Terrell Everett

Personal information
- Born: July 30, 1984 (age 42) Charleston, South Carolina, U.S.
- Listed height: 6 ft 4 in (1.93 m)
- Listed weight: 182.6 lb (83 kg)

Career information
- High school: West Ashley (Charleston, South Carolina)
- College: SW Missouri St.-WP (2002–2004) Oklahoma (2004–2006)
- NBA draft: 2006: undrafted
- Playing career: 2006–2019
- Position: Point guard

Career history
- 2006–2007: Élan Chalon
- 2007: ČEZ Nymburk
- 2007–2008: JDA Dijon
- 2008: Tulsa 66ers
- 2008–2009: Bakersfield Jam
- 2009: Hyères-Toulon
- 2009–2010: Élan Chalon
- 2010: Iraklis Thessaloniki
- 2011: Cibona
- 2011–2012: Eisbären Bremerhaven
- 2012–2013: Cholet Basket
- 2013: Eisbären Bremerhaven
- 2013–2014: BC Odesa
- 2014–2015: Steaua București
- 2015: Artland Dragons
- 2015–2016: BG Göttingen
- 2017: Lugano Tigers
- 2018–2019: Golden Eagle Ylli

Career highlights
- French All-Star (2007);

= Terrell Everett =

American basketball player (born 1984)

Clayton Terrell Everett (born June 30, 1984) is an American professional basketball player who last played for Lugano Tigers of the Championnat LNA. He played college basketball for Missouri State-West Plains and Oklahoma.

==Collegiate career==

Terrell Everett came to Oklahoma in 2004–05 after a junior college career at Southwest Missouri State-West Plains, where he was a second-team NJCAA All-American.
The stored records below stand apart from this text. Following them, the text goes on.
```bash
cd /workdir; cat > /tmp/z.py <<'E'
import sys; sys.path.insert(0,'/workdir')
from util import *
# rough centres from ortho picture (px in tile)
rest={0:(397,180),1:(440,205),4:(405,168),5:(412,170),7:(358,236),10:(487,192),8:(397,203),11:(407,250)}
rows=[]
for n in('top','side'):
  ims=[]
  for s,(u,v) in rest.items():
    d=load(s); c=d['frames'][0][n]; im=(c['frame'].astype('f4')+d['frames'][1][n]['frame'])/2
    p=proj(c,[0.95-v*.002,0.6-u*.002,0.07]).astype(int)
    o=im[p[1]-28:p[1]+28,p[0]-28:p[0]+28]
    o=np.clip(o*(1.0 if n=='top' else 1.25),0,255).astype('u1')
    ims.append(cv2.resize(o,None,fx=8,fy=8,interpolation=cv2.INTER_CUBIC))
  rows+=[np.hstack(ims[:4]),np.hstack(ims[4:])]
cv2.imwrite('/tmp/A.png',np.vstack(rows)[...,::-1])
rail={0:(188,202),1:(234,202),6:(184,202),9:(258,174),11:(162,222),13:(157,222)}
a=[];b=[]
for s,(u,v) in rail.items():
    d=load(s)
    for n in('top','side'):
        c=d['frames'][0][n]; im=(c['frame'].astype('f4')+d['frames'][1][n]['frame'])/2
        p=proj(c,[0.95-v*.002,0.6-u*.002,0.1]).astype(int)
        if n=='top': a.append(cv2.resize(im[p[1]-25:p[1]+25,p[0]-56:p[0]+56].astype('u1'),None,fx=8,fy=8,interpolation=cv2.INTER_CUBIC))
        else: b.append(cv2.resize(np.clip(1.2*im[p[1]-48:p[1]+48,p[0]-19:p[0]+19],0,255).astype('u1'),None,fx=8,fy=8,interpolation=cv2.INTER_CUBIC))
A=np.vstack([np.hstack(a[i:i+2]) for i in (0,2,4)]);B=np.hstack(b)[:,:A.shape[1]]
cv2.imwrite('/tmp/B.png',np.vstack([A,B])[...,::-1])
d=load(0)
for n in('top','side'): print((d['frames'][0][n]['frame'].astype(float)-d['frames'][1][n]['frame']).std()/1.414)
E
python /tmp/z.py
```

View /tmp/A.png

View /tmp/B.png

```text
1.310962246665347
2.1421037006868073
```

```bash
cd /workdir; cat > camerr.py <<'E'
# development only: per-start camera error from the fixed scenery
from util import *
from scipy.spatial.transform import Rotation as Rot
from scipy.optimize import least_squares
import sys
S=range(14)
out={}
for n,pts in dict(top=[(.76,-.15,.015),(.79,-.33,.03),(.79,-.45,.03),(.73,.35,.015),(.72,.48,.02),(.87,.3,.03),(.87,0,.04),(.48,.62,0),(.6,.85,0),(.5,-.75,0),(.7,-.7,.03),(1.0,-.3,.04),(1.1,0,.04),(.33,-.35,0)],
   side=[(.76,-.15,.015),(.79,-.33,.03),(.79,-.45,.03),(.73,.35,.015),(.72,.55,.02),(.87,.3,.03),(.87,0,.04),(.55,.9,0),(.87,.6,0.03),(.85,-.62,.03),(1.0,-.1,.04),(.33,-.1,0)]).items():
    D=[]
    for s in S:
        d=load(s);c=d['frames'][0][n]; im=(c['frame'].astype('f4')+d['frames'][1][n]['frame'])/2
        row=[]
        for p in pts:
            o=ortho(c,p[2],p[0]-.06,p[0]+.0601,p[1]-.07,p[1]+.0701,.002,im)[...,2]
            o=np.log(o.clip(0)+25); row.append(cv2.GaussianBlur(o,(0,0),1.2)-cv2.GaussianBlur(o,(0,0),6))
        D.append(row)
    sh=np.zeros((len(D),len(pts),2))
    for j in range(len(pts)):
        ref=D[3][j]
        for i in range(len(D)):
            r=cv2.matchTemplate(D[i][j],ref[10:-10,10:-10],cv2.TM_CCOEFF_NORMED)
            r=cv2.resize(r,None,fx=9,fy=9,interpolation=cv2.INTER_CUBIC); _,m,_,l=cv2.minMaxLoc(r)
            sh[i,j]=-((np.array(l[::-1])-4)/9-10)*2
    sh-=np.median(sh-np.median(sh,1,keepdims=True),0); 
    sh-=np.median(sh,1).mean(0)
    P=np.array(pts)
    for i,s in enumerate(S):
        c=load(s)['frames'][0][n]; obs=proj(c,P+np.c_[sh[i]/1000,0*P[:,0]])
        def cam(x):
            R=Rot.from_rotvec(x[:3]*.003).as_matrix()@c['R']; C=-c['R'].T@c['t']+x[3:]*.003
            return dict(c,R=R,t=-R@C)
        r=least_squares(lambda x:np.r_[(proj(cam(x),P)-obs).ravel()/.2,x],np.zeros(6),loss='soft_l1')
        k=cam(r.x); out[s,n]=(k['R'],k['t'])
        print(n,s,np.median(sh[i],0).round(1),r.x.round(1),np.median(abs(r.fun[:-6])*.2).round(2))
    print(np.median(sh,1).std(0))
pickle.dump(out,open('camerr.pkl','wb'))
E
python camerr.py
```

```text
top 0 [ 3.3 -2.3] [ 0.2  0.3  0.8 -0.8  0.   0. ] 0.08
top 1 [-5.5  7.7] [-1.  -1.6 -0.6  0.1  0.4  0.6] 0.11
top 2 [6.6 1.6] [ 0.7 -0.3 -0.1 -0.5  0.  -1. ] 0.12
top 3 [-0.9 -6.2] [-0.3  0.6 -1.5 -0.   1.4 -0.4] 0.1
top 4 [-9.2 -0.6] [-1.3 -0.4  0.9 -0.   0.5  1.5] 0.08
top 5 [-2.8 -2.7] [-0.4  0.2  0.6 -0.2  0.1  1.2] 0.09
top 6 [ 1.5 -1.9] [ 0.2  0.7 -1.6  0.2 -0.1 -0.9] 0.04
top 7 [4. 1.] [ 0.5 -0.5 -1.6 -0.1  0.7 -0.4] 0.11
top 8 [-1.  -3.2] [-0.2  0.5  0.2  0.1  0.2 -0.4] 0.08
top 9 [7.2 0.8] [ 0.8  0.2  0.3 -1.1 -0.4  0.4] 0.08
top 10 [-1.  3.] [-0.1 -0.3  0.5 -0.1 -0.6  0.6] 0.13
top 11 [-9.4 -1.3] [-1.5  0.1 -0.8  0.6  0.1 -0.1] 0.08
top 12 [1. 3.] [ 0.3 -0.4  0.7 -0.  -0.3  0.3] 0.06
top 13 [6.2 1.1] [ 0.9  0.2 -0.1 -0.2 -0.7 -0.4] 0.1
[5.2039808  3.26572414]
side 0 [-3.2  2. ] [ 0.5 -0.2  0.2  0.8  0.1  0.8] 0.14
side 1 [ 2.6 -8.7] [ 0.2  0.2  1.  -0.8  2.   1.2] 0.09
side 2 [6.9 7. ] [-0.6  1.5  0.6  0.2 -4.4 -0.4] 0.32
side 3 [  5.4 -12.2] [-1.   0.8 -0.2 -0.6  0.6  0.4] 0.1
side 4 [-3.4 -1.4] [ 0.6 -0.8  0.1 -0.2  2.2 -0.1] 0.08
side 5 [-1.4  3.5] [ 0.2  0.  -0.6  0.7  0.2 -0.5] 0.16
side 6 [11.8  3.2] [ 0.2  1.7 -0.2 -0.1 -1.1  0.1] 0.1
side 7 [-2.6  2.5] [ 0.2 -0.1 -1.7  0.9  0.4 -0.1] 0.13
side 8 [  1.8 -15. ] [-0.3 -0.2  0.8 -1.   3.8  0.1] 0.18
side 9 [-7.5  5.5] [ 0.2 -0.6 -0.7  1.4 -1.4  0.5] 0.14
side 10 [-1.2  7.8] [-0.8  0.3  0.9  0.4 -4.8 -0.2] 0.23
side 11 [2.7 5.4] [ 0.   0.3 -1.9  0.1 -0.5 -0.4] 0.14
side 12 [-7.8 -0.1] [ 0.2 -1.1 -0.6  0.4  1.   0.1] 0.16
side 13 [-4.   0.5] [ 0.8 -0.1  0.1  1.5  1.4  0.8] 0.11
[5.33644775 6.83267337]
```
Everett was the starting point guard for the Sooners for both of his varsity seasons, leading the Sooners to the NCAA tournament both years. As a senior in 2005–06, Everett finished third in the Nation in assists with 6.9 per game.

==Professional career==

Everett went undrafted in the 2006 NBA draft. He played his first professional season with the French team Élan Chalon. In July 2007, he signed a one-year deal with ČEZ Nymburk. In October 2007, he returned to France and signed with JDA Dijon for the remainder of the season. During the 2008–09 season he played in the NBA D-League with the Tulsa 66ers and Bakersfield Jam.

In November 2009, he signed a two-month deal with Hyères-Toulon. On December 28, 2009, he signed with his former team Élan Chalon for the rest of the season.

In the summer of 2010, he signed with Iraklis Thessaloniki of Greece. In January 2011 he moved to Croatia and signed with Cibona Zagreb. He left Cibona after only 3 games. On March 1, 2011, he signed with Eisbären Bremerhaven until the end of the season. In July 2011, he extend his contract with Bremerhaven for one more season.

In September 2012, he returned to France and signed with Cholet Basket. In January 2013, he left Cholet. In February 2013, he returned to Eisbären Bremerhaven, signing for the remainder of the season.

In July 2013, Everett signed a one-year deal with BC Odesa of Ukraine. In March 2014, he parted ways with Odesa.

In September 2014, he signed with Steaua București of Romania. On February 26, 2015, he parted ways with Steaua. On March 9, 2015, he signed with Artland Dragons of Germany for the rest of the season.

On October 29, 2015, he signed with BG Göttingen of Germany for the 2015–16 season.

On January 3, 2016, he signed with Swiss club Lugano Tigers for the rest of the 2016–17 season.